The morning after returning to the village, François sets off to find Serge. In a moment of carefree insouciance he runs down the hill, a high-spirited boy once more. It’s a brief lyrical interlude in an otherwise downbeat film, anticipating in its youthful energy and virtuoso cinematography the nascent New Wave about to be born.

The presence of laughing children in the village are a haunting reminder of the carefree childhood Serge and François have left behind. In one particularly resonant scene, a group of boys are playing football in the town square as Serge lies against the war memorial in a drunken stupor. Disturbed by the noise, especially when one of the boys calls the other "François", he lurches to his feet and chases them away up the street.

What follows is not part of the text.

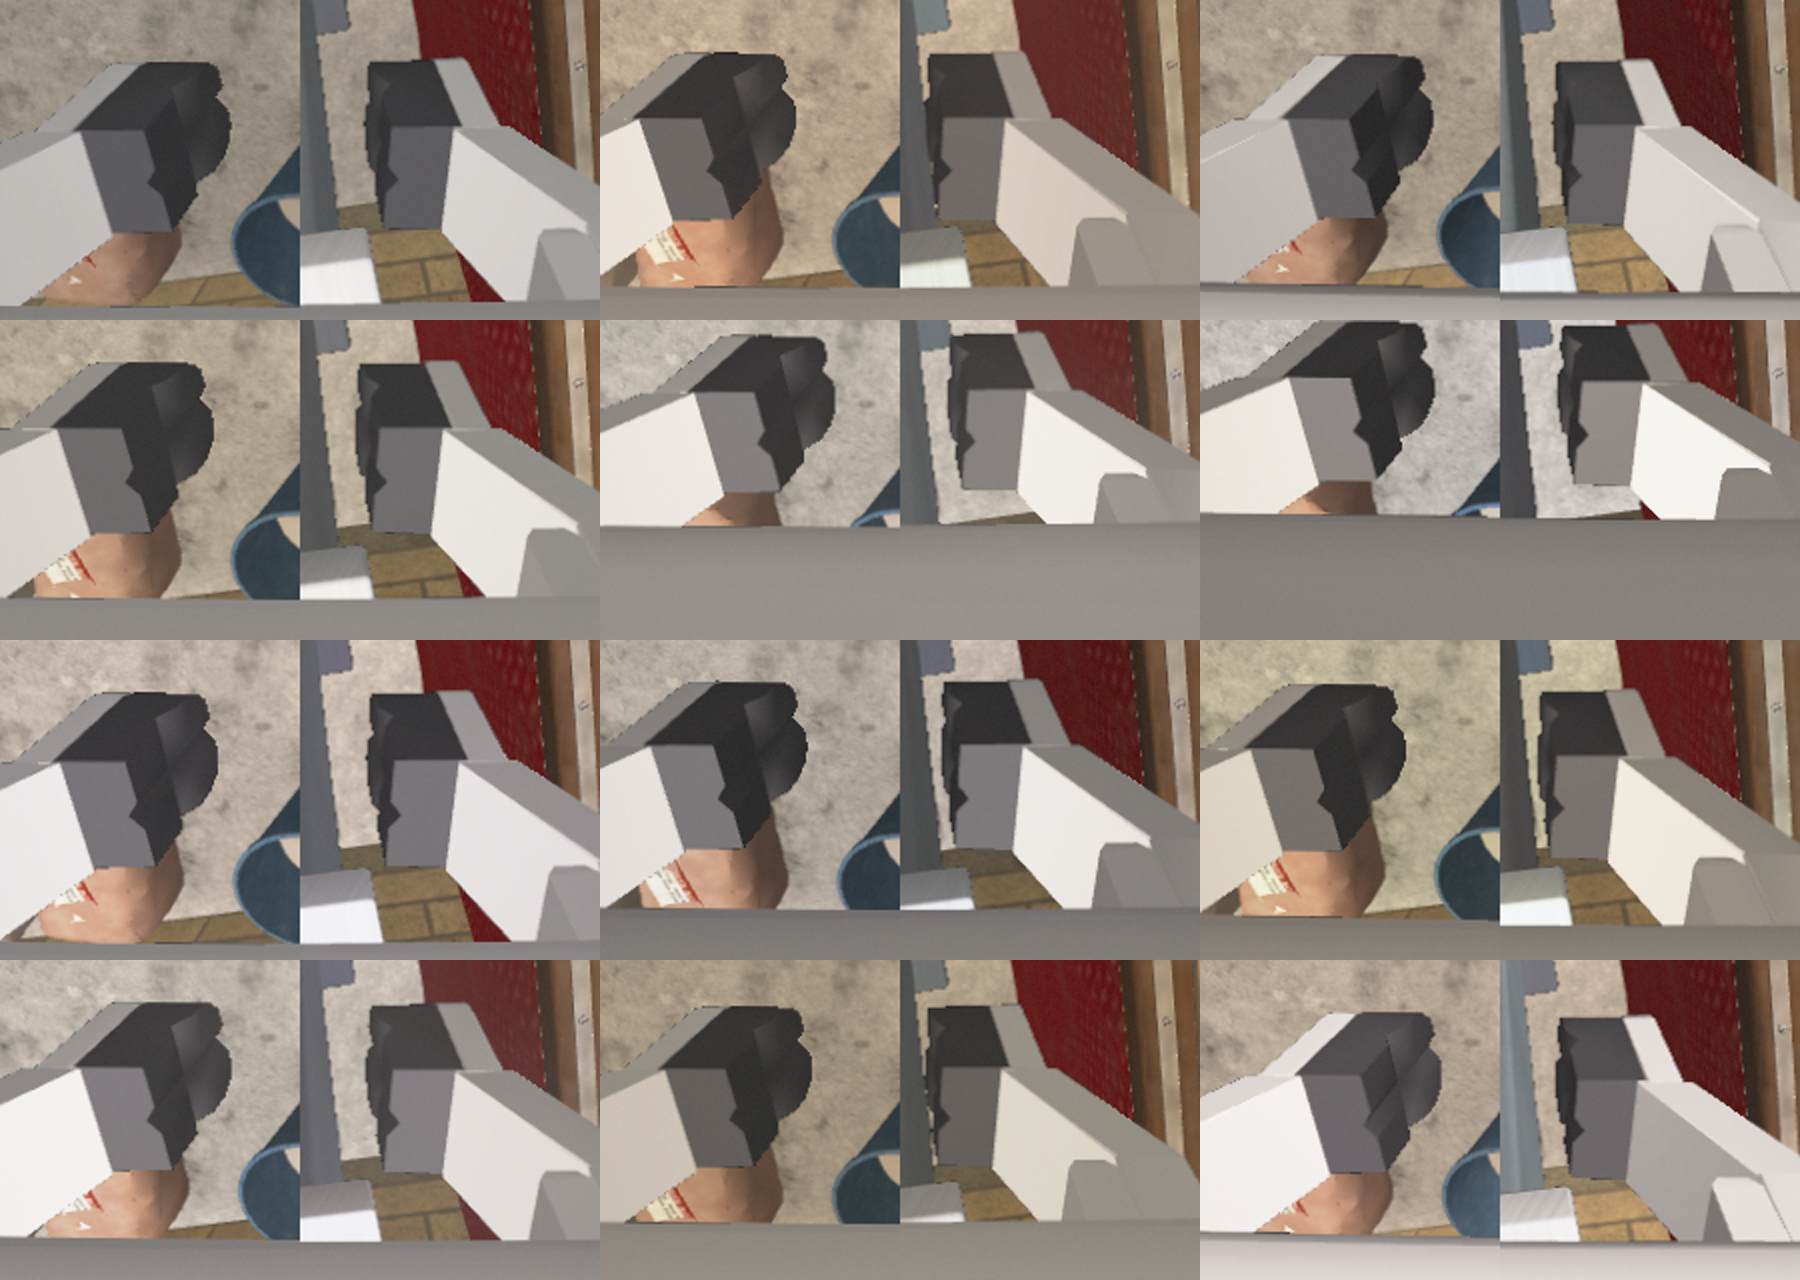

Though still a young man, Serge has now become the town drunk; an ogre feared by children.

In a sober and more affable mood, Serge walks with François to the edge of town where they stand beside a stagnant pond – clearly a metaphor for the listless inhabitants of the village. Here François suggests to Serge that he should leave Yvonne. Serge vehemently rejects the idea, assuring François that he loves his wife. It’s a side to him we have not seen before and contradicts the earlier impression his callous behaviour towards Yvonne may have given.

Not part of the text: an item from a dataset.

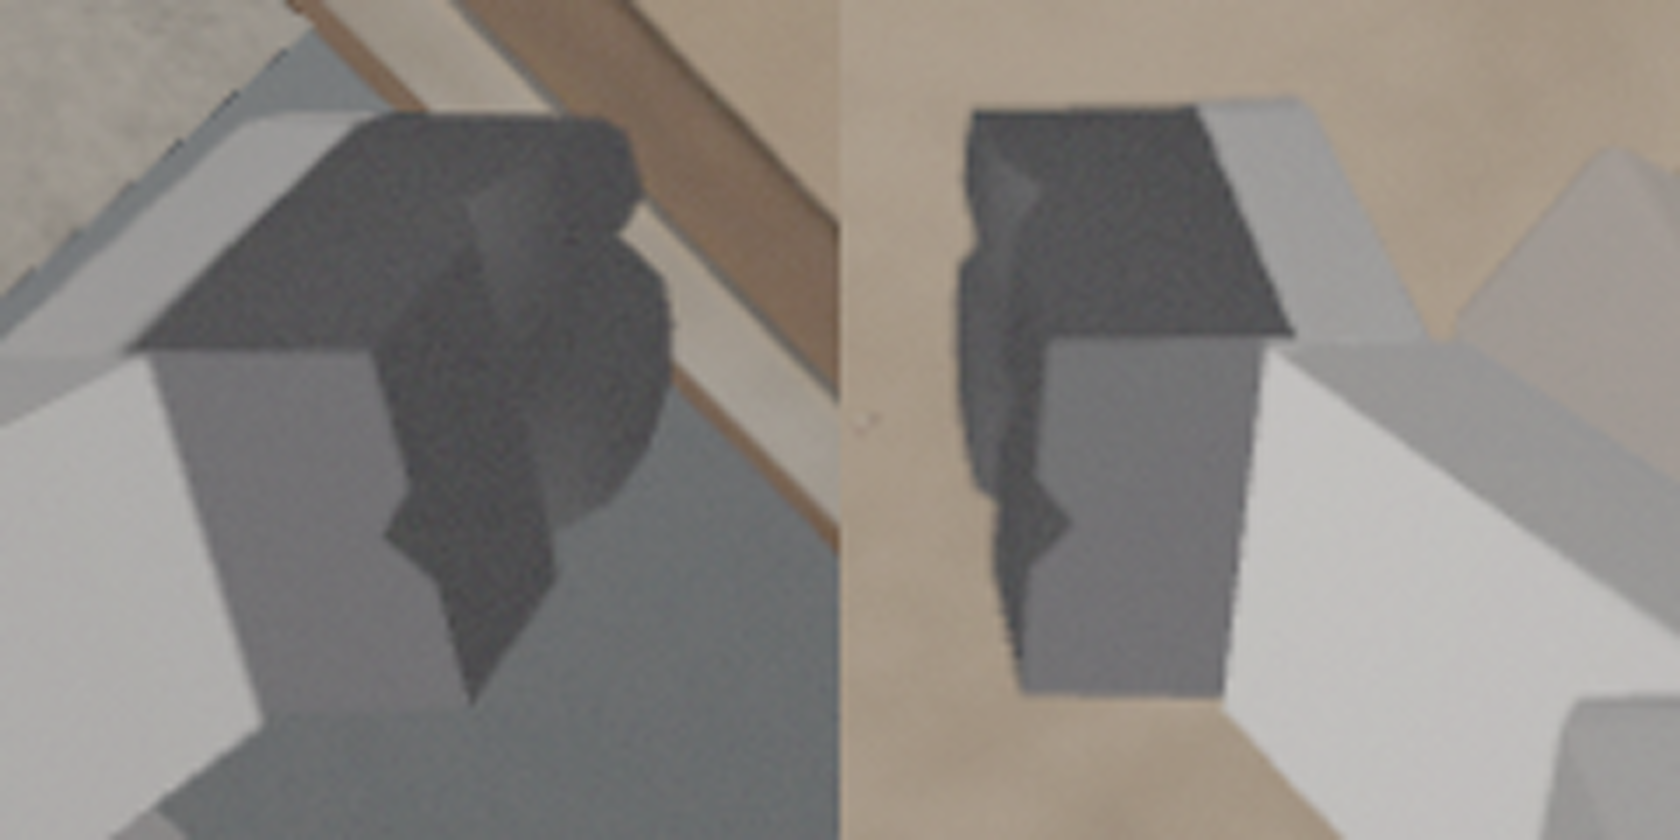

François’ return to the village has unforeseen, and not always welcome, consequences. While eating lunch in the boarding house where he is staying, he is confronted by the degenerate drunk Glomaud. Goaded by his insinuations, François tells Glomaud what everyone in the village already seems to know – that Marie is not his daughter. Thus, inadvertently, he provides the old man with the justification he’s been waiting for to go away and rape Marie.

After chasing down and beating up Glomaud, François returns to his hotel room. Gazing down from his window at the villagers below, he asks Serge: "Why are you like this? You're like animals. It's like you have nothing to live for. No purpose." Now it is Francois who appears callous and insensitive, and it is Serge who seems more humane, as he defends the villagers who 'earn barely enough to live on,' and the schoolchildren who have to walk three miles to get home each day "up to their knees in snow."

After Serge beats him up at the village dance, François staggers back to his boarding house and leans his head against a door. Over a close-up of François’ bruised and bleeding face there is a superimposed shot of falling snow. This haunting image evokes both the bleakness of François’ state of mind and of time passing. It might also suggest, as at least one critic has theorized, a shift from objective reality to a subjective dream state.

François spends the next two weeks holed up in his room contemplating his next move. After rejecting the priest’s advice to leave, François goes outside and meets Yvonne gathering firewood. He admits to her that he was wrong to blame her for Serge’s problems and they make peace with one another at last.

At the conclusion of the gruelling final sequence, François collapses against a wall in Serge’s house, murmuring under his breath, "I believed." Serge, hearing the cries of his baby, laughs with hysterical joy. Though ambiguous, the ending would suggest that faith has prevailed and François’ belief that he could save Serge has been vindicated.


Look out for

Chabrol appears briefly as La Truffe (who "has come in to some money"), alongside assistant director Philippe de Broca, who plays a character called "Jacques Rivette".



Where to go from here

Chabrol’s second feature Les Cousins (1958) is a mirror image of his first, and it’s fascinating to compare the two films. This time, reversing the good guy/bad guy roles of the earlier film, it is Gérard Blain who plays the naïve student who, in another reversal, travels from the country to Paris to stay at the apartment of his urbane cousin played by Jean-Claude Brialy. Out of his depth, the outsider finds himself drawn into a dangerous game of sexual obsession and excess.

For further cinematic depictions of small town life in rural France, look no further than Chabrol’s later masterpiece, Le Boucher (1970). Other notable examples include Henri-Georges Clouzot’s Le Corbeau (The Crow, 1943) and Robert Bresson’s Journal d’un curé de campagne (Diary of a Country Priest, 1951).